Until she accuses you of rape and/or eats you.

If you think that’s guaranteed to dry up a woman’s vagina faster than a hairdryer pointed at the crotch, wait till you hear their advice about what men should say to their girlfriends:

I respect you,” “I just love kissing you,” “I accept your drama,” and “I love that you tell me off sometimes”—these are just some of the things Good Men will be saying before they come home early one day to find their girlfriend being ridden like Seabiscuit by a more masculine man.


And here’s Tom Matlack, founder of The Good Men Project and honorary Prince of the Manginas, complaining about men who admire attractive women, like the lovely Christina Hendricks or the winsome Katy Perry:

I click on bustier-clad Katy Perry and skip down to the interview, trying to ignore Ms. Perry in full black lingerie, complete with garter belt. After all, this is about man at his best; there must be something serious here that we all love so much.

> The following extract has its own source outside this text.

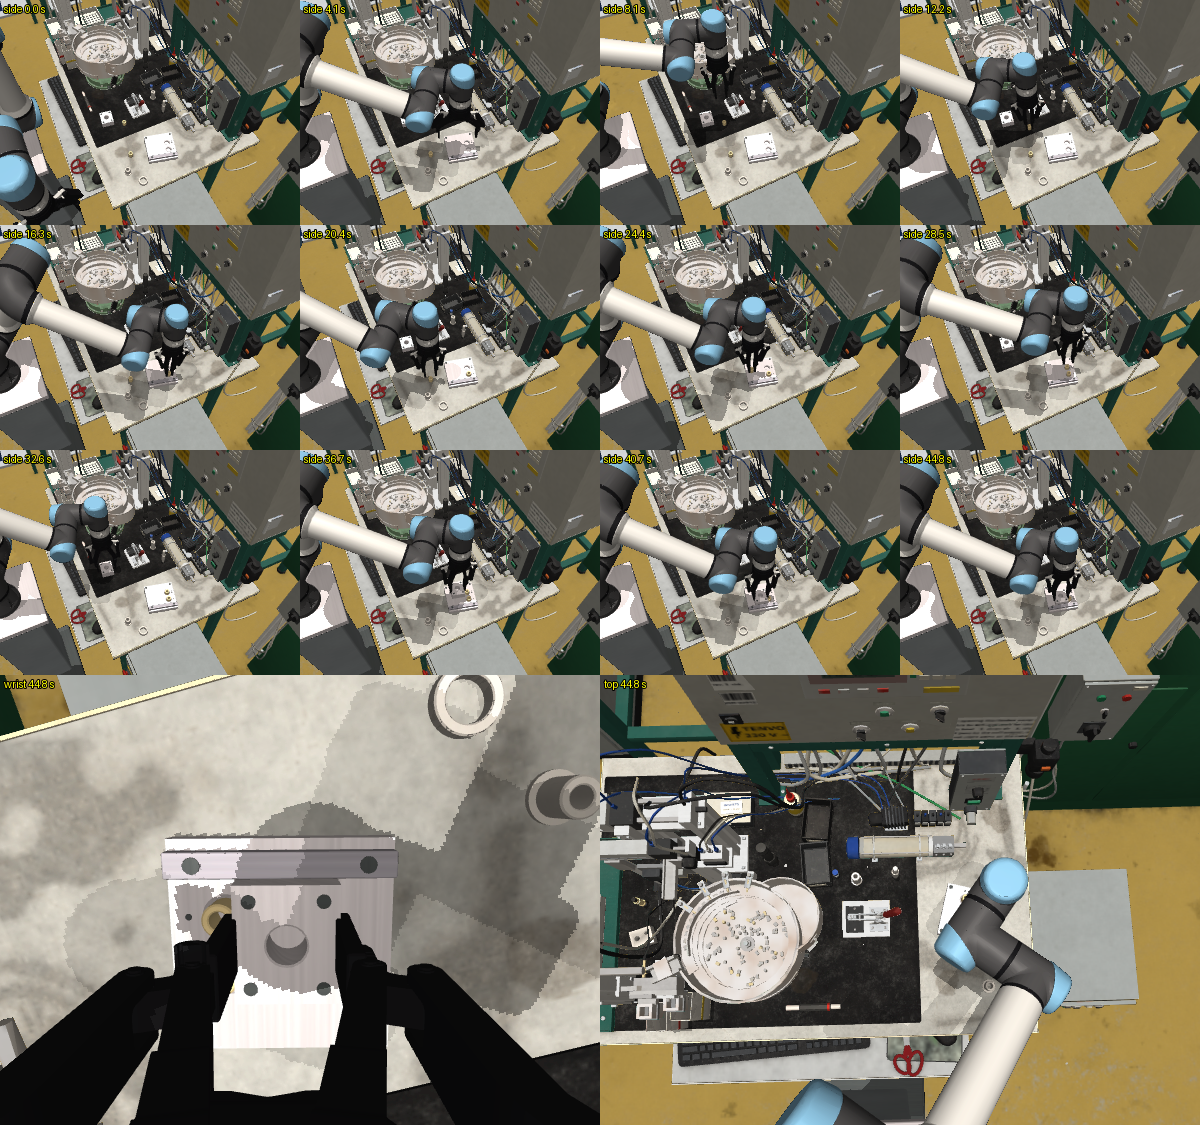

Ah, here it is: “I always wanted to suspend from the ceiling in a twirling banana,” Katy tells Esquire. I’m done.

I close the browser window and stare out the window.

“2/10, would not bang” – The Good Men Project

So what sort of women does His Manginaness think we should be interested in?

Gwyneth Paltrow – That derpy-looking airhead who’s always going on about organic enemas or something.

Patti Stanger – The orange-skinned oompa loompa / harpie from Millionaire Matchmaker.

Steffi Graf – The Barry Manilow of tennis.

Lady Gaga – Yes. Lady. Fucking. Gaga.

Michelle Obama – Seriously.

Portia de Rossi – A lesbian.

Let that be a lesson to you, boys. This is what happens when you double down on the sweet, sickly blue pill; you end up a pathetic husk of a man, going full social justice retard on the internet and fantasizing about Michelle Obama and her massive chin.

Should we pity the manginas, then? Not even for a split second. It’s bad enough that these “men” renounced their own masculinity and embraced male feminist manboobitude, but what really inspires me to hoist the black flag and set about them is the damage they are doing to their sons.

Here’s a telling snippet from a godawful piece of poetry they published recently, which boasts about raising a fourteen year old boy to become a censorious little social justice snitch:

here, between childhood and adulthood, let me tell you again

what being a man is — it is
reporting the players who say “faggot”
during League of Legends

Here’s a celebration of raising boys to be feminised girly-men:


And note this unintentionally hilarious cartoon, complaining about the “sexism” that makes normal people try to raise their sons to be masculine:

The dragon punch: an invaluable tool for the modern parent

But what happens when you follow the Good Men’s advice and raise your son to believe that girly interests are acceptable?  This happens:


Note the role of the parents in this: they send him to ballet dancing lessons. You’ll never guess what happened next:

Two of Morgan’s favorite male dancers, Derek and Justin, performed a duet that apparently changed Morgan’s life. It was a love story set in the 1940′s between two men. One of the most intimate, elegant and authentic love stories I’ve seen through dance. Justin and Derek were stellar. Halfway through the piece Morgan laid his head on my shoulder, and I cried. I felt a deep sense of gratitude to the dancers. During the drive home I asked him what he thought of their performance. Still awestruck he replied, “It was powerful and amazing!”

And, just like that, he’s gay.

Instead of reassuring the boy that he’s only nine years old and has a lot of growing up to do before he needs to worry about sexuality, instead of taking him out of ballet dancing lessons and away from the adult gay men who are giving him funny ideas, instead of giving their child a healthy masculine environment or a chance to work out his confused feelings in private; these “progressives”—these “Good Men”—decided to agree with a small child that he is “gay” and tell fucking everyone. What chance does the boy stand now? Even if he later decides he isn’t gay, this will haunt him throughout high school and possibly the rest of his life.

That, gentlemen, is why manginas deserve to be ridiculed and shamed at every opportunity. No quarter, no mercy.